Can they do it on a cold and windy Wednesday night in Keilor Downs?
That will be the question asked of A-League club Central Coast Mariners after drawing Green Gully Cavaliers in the FFA Cup national round of 32.
The date of the match has yet to be decided
The Cavaliers were the fourth-last ball drawn out of the pot and were delighted when they realised it would set up a date with a fully professional A-League opponent.
“The boys are pumped,” Cavaliers coach Arthur Papas told Star Weekly.
“At this point of the competition, if you draw an A-League team, they come to your venue.
“They’re going to be confronted with something you don’t get in the A-League, in terms of a Wednesday night at Green Gully and all the variables like the club rooms and conditions.
“We’re going to make it as difficult as possible for them.”
It will be a night when Green Gully finally makes its long-awaited return to the national stage.
Older Cavaliers fans will fondly recall the days when the club was in the old National Soccer League 30 years ago, and this will be like going back to 1986.
“It means a lot to get back on the national stage,” Papas said. “[This] club has been so successful domestically but hasn’t really been spoken about at national level for 30 years.
“For this group of players and staff to be able to help get us back to where we’re being spoken about on national TV, is great for the club.
“It can have a real positive flow-on to the junior set-up and maybe to improving infrastructure.”
But beating Central Coast will not be easy, even though the Mariners were the A-League wooden-spooners last season.

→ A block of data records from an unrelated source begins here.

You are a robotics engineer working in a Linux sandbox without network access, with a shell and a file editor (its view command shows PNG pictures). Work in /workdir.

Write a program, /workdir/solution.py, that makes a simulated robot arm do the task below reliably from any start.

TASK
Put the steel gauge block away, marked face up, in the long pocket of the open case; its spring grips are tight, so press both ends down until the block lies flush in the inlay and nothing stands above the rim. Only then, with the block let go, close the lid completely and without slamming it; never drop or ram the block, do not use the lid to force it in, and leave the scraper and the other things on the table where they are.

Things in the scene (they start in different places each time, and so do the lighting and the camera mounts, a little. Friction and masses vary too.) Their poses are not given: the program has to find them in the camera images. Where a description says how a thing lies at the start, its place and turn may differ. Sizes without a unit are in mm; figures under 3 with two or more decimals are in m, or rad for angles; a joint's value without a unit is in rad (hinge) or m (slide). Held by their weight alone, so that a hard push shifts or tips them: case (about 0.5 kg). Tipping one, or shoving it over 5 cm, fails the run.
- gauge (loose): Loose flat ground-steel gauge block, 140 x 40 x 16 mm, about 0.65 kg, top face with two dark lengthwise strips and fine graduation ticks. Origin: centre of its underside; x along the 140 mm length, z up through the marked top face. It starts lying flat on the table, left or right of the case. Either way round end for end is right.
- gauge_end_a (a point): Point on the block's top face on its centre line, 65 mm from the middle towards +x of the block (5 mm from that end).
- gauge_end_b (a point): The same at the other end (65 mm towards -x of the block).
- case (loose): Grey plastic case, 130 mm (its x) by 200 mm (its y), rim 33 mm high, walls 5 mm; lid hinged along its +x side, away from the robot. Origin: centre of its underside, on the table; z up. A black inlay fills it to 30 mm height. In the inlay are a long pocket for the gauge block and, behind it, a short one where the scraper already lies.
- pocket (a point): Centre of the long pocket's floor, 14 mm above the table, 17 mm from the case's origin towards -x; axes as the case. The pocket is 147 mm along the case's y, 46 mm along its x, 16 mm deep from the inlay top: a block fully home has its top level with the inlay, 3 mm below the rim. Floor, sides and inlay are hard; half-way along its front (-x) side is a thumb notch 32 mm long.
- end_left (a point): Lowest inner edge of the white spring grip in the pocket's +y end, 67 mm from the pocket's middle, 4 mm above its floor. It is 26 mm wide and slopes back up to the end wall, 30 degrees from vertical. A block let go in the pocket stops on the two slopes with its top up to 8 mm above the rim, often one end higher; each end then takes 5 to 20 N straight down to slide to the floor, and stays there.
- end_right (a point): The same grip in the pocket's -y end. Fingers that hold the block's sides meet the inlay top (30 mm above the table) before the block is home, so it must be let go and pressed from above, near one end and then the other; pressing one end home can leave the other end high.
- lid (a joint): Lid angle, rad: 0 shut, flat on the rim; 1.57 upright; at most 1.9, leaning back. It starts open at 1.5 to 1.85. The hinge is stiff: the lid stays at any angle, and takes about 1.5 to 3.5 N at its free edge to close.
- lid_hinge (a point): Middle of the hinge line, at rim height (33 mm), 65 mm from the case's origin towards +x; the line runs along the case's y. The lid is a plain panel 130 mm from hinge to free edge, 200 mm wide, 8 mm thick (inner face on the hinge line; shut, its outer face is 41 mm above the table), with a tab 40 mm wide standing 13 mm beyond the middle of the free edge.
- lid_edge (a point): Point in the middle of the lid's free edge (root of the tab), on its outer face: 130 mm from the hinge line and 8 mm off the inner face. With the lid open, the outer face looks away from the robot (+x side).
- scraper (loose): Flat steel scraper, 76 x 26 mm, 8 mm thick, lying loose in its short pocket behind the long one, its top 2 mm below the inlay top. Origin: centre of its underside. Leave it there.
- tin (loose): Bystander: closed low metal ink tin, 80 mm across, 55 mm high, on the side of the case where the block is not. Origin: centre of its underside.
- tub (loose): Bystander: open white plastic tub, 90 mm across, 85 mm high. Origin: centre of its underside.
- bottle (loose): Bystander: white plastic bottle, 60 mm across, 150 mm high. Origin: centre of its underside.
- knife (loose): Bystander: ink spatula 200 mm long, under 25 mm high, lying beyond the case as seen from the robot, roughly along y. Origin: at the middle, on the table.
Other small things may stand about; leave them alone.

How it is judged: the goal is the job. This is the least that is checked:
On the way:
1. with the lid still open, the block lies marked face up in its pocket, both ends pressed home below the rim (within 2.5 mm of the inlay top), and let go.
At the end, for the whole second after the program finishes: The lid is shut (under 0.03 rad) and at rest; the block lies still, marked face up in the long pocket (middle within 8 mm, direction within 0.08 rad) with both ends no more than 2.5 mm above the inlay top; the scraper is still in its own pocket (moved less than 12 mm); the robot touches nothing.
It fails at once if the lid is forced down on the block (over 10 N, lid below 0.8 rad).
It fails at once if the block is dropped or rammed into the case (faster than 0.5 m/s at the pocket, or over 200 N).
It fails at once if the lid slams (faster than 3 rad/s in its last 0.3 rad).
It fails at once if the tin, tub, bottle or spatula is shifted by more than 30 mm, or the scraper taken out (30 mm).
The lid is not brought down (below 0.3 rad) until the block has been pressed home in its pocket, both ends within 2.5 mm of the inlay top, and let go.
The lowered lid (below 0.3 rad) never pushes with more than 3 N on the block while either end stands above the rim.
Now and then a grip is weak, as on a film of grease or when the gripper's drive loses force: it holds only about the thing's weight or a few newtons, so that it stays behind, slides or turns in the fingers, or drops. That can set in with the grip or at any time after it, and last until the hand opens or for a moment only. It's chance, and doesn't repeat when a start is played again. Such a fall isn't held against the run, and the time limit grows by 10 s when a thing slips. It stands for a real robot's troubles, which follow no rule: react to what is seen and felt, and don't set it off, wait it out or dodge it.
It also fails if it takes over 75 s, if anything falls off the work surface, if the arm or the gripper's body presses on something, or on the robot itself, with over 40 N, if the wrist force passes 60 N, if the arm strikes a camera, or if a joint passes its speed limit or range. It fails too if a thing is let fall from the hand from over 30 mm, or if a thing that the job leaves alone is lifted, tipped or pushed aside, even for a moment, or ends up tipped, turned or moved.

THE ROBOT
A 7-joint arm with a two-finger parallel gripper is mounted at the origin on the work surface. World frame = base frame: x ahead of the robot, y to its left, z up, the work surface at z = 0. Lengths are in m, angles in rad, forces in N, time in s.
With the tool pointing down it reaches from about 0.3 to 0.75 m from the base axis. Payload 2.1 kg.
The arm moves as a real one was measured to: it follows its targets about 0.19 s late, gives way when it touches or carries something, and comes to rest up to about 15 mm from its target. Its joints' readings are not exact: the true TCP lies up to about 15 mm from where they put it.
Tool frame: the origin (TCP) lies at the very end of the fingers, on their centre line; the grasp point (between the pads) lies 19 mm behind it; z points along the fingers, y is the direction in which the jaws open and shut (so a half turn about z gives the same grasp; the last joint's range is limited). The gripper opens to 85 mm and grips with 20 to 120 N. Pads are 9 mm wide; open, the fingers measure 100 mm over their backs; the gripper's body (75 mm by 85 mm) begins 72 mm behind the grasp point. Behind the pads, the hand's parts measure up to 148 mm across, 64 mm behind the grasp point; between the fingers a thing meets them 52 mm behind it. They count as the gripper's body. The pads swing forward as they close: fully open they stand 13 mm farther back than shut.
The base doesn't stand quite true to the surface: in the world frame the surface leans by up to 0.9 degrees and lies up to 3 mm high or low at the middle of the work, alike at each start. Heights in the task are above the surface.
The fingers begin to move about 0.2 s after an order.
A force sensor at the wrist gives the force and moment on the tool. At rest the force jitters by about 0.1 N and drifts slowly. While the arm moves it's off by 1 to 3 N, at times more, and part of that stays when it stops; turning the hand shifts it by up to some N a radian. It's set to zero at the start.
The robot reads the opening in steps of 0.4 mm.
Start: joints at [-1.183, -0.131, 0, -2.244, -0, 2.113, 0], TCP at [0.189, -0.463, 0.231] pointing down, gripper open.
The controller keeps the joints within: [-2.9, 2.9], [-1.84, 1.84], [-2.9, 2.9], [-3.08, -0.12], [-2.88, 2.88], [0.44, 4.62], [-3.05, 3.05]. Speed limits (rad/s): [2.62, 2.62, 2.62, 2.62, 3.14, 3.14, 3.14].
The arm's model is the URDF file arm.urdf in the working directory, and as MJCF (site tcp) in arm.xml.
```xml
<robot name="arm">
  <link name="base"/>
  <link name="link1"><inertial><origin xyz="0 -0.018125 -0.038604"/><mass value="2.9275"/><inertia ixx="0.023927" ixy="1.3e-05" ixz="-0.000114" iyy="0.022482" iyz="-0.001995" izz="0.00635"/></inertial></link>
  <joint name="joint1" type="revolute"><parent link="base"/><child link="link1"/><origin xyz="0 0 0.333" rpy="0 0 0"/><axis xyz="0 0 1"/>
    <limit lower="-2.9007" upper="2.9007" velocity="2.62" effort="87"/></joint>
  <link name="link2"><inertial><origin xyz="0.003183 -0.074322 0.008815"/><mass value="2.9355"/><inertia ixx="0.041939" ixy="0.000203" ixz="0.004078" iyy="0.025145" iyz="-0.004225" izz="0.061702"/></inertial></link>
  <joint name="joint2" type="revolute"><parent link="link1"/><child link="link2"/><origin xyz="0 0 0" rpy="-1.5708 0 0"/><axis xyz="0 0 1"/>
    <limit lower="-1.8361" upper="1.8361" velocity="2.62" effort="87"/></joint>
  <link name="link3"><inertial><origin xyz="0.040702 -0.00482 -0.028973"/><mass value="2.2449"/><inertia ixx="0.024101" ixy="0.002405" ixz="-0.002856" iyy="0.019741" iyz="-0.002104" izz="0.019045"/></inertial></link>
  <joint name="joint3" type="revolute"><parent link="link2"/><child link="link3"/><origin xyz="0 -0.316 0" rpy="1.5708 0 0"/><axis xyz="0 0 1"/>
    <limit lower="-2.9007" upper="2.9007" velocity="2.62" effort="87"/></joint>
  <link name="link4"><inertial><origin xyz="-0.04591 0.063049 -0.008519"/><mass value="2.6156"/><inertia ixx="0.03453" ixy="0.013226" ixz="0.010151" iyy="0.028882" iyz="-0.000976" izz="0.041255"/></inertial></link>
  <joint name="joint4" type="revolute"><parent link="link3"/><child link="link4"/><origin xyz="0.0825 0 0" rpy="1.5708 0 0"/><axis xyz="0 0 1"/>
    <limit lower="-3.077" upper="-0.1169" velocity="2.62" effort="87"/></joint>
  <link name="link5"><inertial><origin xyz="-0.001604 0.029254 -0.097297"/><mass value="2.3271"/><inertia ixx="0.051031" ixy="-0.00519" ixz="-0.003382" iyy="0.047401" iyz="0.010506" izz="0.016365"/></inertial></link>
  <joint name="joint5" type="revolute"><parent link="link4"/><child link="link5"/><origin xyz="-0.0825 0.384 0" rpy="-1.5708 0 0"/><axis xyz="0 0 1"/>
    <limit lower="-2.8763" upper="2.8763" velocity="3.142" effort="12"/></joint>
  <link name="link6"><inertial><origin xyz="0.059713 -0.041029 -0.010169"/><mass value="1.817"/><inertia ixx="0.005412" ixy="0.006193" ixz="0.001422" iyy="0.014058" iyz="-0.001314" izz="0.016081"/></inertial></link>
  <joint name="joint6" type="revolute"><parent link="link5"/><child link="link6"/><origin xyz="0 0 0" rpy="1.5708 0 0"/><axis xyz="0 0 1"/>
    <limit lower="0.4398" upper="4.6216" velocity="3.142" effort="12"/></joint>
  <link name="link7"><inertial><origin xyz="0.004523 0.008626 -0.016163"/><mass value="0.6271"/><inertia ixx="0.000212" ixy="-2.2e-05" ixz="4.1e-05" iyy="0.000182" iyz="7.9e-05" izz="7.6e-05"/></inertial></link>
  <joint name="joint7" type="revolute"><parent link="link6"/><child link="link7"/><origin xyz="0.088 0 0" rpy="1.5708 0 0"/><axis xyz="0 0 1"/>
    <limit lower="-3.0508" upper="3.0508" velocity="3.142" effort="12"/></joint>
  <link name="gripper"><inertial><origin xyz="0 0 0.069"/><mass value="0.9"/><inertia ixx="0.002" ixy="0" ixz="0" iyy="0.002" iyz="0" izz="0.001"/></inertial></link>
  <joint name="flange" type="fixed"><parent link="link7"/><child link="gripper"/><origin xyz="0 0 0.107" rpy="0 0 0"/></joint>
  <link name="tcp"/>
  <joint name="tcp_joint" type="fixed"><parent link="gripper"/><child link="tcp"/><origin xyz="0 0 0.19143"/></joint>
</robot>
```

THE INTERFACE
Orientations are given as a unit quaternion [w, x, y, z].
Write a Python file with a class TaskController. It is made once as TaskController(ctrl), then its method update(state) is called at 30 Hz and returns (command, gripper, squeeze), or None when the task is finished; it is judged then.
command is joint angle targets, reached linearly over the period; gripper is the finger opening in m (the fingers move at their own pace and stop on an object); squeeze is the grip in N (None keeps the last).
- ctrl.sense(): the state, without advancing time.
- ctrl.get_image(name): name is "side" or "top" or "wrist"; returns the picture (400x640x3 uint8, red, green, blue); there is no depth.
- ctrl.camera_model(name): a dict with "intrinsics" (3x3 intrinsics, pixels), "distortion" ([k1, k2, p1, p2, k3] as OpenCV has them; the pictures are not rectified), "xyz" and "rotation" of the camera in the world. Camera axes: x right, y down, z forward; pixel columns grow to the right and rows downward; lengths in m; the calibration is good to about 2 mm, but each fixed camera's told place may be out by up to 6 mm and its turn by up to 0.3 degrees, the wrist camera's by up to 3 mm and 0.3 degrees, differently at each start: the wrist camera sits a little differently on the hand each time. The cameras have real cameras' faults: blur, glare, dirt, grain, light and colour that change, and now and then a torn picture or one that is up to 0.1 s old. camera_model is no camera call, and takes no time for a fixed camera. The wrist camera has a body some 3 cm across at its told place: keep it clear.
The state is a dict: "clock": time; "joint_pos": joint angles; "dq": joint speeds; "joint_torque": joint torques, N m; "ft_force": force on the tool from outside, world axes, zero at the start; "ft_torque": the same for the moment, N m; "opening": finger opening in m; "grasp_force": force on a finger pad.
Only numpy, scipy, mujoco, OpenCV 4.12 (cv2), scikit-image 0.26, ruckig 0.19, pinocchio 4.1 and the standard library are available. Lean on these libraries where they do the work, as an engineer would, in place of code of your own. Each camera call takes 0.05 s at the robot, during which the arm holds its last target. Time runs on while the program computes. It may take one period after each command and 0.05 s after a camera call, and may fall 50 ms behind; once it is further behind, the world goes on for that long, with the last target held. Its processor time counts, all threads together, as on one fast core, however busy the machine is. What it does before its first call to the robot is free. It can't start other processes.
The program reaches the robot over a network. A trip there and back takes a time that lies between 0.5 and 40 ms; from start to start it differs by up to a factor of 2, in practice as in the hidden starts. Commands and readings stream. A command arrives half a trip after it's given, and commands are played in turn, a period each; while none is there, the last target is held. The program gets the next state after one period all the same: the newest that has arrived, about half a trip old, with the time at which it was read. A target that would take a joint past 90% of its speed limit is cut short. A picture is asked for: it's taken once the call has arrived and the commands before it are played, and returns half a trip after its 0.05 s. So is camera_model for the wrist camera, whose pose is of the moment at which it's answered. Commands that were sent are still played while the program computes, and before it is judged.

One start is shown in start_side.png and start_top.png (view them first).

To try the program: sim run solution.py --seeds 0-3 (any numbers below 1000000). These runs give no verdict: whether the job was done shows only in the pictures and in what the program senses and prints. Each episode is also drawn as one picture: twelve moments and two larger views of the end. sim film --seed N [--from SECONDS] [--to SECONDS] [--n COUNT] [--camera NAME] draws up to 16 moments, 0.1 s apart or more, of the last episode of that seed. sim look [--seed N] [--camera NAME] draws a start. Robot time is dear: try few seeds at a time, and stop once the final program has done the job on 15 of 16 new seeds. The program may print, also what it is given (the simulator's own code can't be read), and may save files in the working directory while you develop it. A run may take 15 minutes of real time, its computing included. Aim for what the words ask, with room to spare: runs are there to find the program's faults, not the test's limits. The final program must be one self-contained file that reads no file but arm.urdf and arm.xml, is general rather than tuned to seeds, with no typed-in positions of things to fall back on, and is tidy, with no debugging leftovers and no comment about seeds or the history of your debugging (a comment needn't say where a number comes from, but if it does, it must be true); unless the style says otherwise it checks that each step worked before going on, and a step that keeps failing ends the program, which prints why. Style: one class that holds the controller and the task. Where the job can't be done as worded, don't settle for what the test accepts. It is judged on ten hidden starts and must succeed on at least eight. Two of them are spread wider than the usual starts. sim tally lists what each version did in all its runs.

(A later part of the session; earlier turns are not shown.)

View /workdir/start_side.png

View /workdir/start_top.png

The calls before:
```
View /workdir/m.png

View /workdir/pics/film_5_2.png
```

Papas expects a vastly different side to the one that finished 12 points adrift on the bottom.
“They’ll have a lot of personnel changes and will want to improve on last season,” he said.
“I’d expect Central Coast to come to our ground and try to take the game to us and be proactive with how they come to play.

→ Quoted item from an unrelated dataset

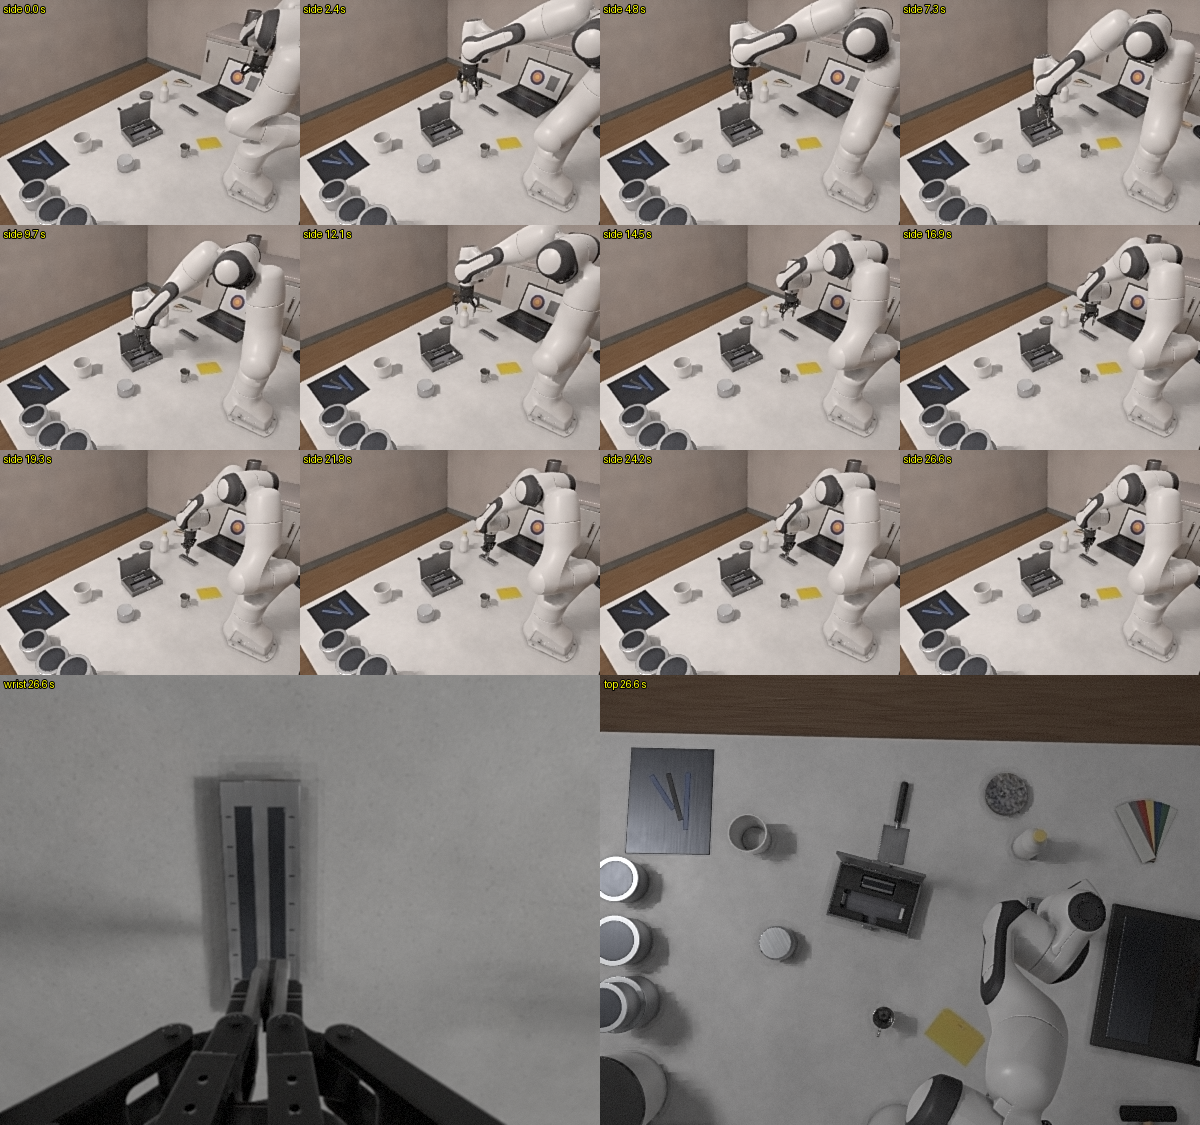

“The onus is on them to get a result and whatever we do is a bonus.”
In Green Gully’s favour is that the NPL is in the middle of its season.
But with the A-League season not starting until October, the Green Gully match will be the first proper hit-out for the Mariners.
Papas is also rallying the local community, and particularly the club’s juniors, to pack out Green Gully Reserve and make it an intimidating atmosphere for the Mariners.
“We expect to get a good crowd there,” Papas said. “We have a large junior base and I’d expect to see every Green Gully junior in a tracksuit that night representing our club and making the environment as daunting as possible.
“It’s not easy playing an A-League club, but it’s an opportunity.
“On any given day it’s 11 against 11.
“Absolutely they have the advantage of being a professional team and we don’t have some of the luxuries they have, but you can’t replace spirit and we have a fantastic spirit within the group.”
Meanwhile, Melbourne Knights have drawn a home game in the FFA Cup against WA club side Cockburn City, who are coached by former Perth Glory defender Scott Miller.
In the NPL, Green Gully consolidated fourth spot with a 1-0 win over Port Melbourne Sharks at SS Anderson Oval on Friday night.
Liam Boland scored again for the Cavaliers – his second in three league games and eighth for the season.